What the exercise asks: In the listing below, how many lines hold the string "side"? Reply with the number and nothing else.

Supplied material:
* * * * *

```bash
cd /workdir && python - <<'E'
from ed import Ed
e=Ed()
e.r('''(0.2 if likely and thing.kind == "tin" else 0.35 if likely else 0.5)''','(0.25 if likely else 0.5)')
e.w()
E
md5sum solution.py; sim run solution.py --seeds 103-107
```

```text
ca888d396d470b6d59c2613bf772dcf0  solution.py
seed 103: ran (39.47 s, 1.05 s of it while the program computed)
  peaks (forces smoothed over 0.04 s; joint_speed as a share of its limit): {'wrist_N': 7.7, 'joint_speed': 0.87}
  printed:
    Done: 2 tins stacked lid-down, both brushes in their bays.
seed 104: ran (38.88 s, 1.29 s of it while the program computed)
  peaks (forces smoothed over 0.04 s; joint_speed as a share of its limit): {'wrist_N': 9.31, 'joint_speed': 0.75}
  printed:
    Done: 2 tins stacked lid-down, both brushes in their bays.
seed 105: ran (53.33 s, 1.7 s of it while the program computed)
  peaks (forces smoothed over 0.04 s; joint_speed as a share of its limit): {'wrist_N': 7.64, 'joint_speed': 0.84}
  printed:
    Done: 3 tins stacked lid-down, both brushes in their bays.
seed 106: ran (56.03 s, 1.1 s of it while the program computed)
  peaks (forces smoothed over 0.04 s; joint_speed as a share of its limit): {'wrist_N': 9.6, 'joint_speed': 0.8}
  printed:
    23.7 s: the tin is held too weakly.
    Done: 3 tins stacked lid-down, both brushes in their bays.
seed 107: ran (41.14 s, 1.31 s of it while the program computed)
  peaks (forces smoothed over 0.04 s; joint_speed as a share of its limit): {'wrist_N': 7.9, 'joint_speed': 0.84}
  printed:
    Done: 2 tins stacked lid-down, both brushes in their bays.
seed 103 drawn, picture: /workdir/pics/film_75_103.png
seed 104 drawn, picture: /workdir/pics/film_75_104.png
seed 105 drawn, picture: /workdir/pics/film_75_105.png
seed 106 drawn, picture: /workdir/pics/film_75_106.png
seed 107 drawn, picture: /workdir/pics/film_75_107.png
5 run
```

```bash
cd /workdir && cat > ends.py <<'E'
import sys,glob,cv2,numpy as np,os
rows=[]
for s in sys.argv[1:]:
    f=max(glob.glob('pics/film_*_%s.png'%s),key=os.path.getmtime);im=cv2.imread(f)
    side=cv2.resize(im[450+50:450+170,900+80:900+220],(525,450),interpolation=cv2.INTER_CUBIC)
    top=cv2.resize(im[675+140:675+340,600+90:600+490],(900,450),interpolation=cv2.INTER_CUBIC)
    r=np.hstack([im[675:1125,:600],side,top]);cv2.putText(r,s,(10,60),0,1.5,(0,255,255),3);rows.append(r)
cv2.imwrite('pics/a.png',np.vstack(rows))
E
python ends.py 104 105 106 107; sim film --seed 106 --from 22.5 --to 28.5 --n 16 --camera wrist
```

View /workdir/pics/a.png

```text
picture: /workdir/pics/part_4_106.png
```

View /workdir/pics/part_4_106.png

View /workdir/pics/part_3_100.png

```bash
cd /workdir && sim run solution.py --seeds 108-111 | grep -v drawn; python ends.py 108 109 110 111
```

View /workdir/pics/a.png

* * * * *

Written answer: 2